HC3 Agents independently optimize subject to constraints.
HC4 Choices are made in interrelated markets.
HC5 Agents have full relevant knowledge.
HC6 Observable economic outcomes are coordinated, so they must be discussed with reference to equilibrium states. (Weintraub, 1985, p. 109)
Note that we follow exactly Keynes’ methodology as laid down in the General Theory: “The classical theorists resemble Euclidean geometers in a non-Euclidean world who, discovering that in experience straight lines apparently parallel often meet, rebuke the lines for not keeping straight ― as the only remedy for the unfortunate collisions which are occurring. Yet, in truth, there is no remedy except to throw over the axiom of parallels and to work out a non-Euclidean geometry. Something similar is required to-day in economics.” (1973, p. 16)
In other words, the methodological revolution in economics consists of the switch from behavior-centered bottom-up, i.e. subjective microfoundations, to structure-centered top-down, i.e. objective macrofoundations of the world economy.
Accordingly, Keynes went on to define the new set of foundational propositions, a.k.a. axioms: “Income = value of output = consumption + investment. Saving = income − consumption. Therefore saving = investment.” (1973, p. 63)
Unfortunately, at this critical juncture, an error slipped in because Keynes did not come to grips with profit: “His Collected Writings show that he wrestled to solve the Profit Puzzle up till the semi-final versions of his GT but in the end he gave up and discarded the draft chapter dealing with it.” (Tómasson et al., 2010, p. 12)
Because of this, Keynes’ two foundational macroeconomic equations (Y=C+I, S=Y−C) have to be replaced. The most elementary configuration of the economy consists of the household sector and the business sector which in turn consists initially of one giant fully integrated firm and is given by these three objective structural axioms:
(A1) Yw=WL wage income Yw is equal to wage rate W times working hours L,
(A2) O=RL output O is equal to productivity R times working hours L,
(A3) C=PX consumption expenditure C is equal to price P times quantity bought/sold X.
The investment goods sector comes in at a later stage. So, what we have with (A1) to (A3) is the elementary production-consumption economy as the most elementary economic configuration. These premises are certain, true, and primary, and therefore satisfy perfectly all methodological requirements. Note that unacceptable nonentities like utility, maximization, or equilibrium are absent.
Human behavior, tastes, choice, or society have no durable underlying structure, but the monetary economy has and it is given in the most elementary case by (A1) to (A3). Economics is not a behavioral or social science but a systems science. A system can be unambiguously defined.

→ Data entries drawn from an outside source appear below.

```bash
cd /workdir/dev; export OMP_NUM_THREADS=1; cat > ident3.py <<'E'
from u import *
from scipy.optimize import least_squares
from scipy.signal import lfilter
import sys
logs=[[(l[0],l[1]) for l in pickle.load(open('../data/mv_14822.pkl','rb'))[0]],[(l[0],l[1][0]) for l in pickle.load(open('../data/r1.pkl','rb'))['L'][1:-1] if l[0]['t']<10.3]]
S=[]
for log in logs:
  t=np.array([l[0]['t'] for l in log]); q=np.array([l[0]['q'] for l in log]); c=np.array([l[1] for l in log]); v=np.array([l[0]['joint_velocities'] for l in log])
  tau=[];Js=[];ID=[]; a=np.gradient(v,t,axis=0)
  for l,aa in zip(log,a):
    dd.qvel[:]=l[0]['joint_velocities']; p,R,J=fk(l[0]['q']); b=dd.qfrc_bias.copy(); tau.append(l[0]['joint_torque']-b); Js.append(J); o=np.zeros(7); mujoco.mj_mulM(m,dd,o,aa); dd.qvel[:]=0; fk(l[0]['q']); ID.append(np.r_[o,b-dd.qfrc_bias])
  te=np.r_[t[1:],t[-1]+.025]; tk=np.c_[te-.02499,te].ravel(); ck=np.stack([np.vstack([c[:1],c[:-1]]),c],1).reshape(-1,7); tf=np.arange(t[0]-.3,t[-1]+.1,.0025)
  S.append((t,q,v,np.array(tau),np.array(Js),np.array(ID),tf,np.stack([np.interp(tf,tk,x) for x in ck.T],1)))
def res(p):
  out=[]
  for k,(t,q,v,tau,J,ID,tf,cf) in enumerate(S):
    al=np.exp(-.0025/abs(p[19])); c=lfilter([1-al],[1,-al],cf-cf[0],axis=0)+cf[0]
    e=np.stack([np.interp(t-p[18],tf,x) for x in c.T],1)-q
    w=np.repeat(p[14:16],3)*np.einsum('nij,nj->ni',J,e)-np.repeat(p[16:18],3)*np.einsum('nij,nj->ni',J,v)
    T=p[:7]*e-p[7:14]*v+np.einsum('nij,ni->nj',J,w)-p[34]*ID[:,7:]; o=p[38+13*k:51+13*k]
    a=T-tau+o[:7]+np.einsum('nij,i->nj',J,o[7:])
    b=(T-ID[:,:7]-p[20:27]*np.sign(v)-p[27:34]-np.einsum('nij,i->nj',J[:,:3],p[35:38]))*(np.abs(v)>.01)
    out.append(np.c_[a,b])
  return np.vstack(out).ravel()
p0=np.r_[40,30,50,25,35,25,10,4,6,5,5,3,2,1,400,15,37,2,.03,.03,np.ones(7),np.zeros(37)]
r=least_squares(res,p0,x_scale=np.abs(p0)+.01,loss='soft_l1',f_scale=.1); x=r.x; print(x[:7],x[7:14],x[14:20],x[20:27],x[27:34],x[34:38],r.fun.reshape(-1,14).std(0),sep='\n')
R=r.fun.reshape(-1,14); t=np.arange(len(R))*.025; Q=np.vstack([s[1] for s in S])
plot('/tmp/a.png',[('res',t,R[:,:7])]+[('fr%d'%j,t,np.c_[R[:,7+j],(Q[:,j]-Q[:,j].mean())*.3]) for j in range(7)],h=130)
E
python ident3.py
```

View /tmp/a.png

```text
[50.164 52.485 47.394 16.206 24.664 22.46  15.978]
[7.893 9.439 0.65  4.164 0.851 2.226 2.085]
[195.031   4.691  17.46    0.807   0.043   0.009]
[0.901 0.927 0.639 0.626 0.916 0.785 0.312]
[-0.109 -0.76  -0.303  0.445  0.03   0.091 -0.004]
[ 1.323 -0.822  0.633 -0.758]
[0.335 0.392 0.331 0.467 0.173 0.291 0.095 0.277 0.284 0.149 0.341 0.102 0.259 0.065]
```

Keynes started the Paradigm Shift from microfoundations to macrofoundations. However, he got stuck with the definition of overall macroeconomic profit. The consistent axiomatic set (A1) to (A3) overcomes this fatal deadlock and finalizes the Keynesian revolution (2011; 2014; 2015).
To paraphrase a summary of Blaug: ‘At long last, it can be said that the history of general theory from Walras to Arrow-Debreu and on to DSGE has been a journey down a blind alley, and it is the set (A1) to (A3) to have finally hammered down the nails in the coffin.’ (Cf. 2001, p. 160)
Blaug, M. (1998). Economic Theory in Retrospect. Cambridge: Cambridge University Press, 5th edition.
Blaug, M. (2001). No History of Ideas, Please, We’re Economists. Journal of Economic Perspectives, 15(1): 145–164.
Kakarot-Handtke, E. (2011). Why Post Keynesianism is Not Yet a Science. SSRN Working Paper Series, 1966438: 1–20. URL
Kakarot-Handtke, E. (2014). Economics for Economists. SSRN Working Paper Series, 2517242: 1–29. URL
Kakarot-Handtke, E. (2015). Major Defects of the Market Economy. SSRN Working Paper Series, 2624350: 1–40. URL
Keynes, J. M. (1973). The General Theory of Employment Interest and Money. The Collected Writings of John Maynard Keynes Vol. VII. London, Basingstoke: Macmillan.
Tómasson, G., and Bezemer, D. J. (2010). What is the Source of Profit and Interest? A Classical Conundrum Reconsidered. MPRA Paper, 20557: 1–34. URL
Weintraub, E. R. (1985). General Equilibrium Analysis. Cambridge, London, New York, etc.: Cambridge University Press.